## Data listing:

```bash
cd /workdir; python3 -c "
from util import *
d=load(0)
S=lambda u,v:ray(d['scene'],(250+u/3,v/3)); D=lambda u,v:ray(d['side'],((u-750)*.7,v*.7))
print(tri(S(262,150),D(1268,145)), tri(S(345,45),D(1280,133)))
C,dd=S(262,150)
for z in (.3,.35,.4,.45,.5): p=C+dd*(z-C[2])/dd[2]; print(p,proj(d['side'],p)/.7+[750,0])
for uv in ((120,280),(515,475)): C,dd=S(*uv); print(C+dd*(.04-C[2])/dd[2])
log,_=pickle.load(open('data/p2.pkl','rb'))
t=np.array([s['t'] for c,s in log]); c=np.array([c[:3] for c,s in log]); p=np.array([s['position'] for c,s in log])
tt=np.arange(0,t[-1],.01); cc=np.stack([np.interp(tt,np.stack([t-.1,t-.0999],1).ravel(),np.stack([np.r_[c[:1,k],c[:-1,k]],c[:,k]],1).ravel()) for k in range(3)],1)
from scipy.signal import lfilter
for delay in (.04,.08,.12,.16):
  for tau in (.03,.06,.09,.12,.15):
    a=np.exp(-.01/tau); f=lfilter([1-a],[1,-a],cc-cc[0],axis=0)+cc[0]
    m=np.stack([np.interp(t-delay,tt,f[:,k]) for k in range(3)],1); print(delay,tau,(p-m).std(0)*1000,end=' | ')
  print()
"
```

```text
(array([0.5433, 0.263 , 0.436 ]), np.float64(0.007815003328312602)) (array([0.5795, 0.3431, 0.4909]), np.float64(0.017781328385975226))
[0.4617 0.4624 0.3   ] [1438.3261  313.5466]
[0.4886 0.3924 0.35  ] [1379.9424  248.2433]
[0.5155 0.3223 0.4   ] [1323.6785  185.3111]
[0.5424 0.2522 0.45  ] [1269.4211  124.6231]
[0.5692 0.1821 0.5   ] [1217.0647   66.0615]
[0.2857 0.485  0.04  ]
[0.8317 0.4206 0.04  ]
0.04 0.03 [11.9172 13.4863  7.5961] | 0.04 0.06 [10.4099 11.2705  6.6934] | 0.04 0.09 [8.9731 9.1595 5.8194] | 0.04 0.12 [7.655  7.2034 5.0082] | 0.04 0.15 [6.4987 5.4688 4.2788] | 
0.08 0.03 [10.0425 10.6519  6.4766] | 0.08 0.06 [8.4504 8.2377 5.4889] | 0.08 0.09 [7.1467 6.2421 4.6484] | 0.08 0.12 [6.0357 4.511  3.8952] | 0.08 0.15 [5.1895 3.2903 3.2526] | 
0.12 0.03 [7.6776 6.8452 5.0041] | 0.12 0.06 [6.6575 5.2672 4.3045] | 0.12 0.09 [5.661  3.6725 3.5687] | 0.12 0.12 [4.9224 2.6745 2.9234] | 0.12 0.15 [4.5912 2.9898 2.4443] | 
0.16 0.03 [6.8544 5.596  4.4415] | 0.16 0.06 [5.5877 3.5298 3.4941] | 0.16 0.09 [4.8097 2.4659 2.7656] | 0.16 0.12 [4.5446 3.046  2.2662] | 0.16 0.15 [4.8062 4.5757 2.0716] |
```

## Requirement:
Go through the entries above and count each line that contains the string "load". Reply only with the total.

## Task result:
2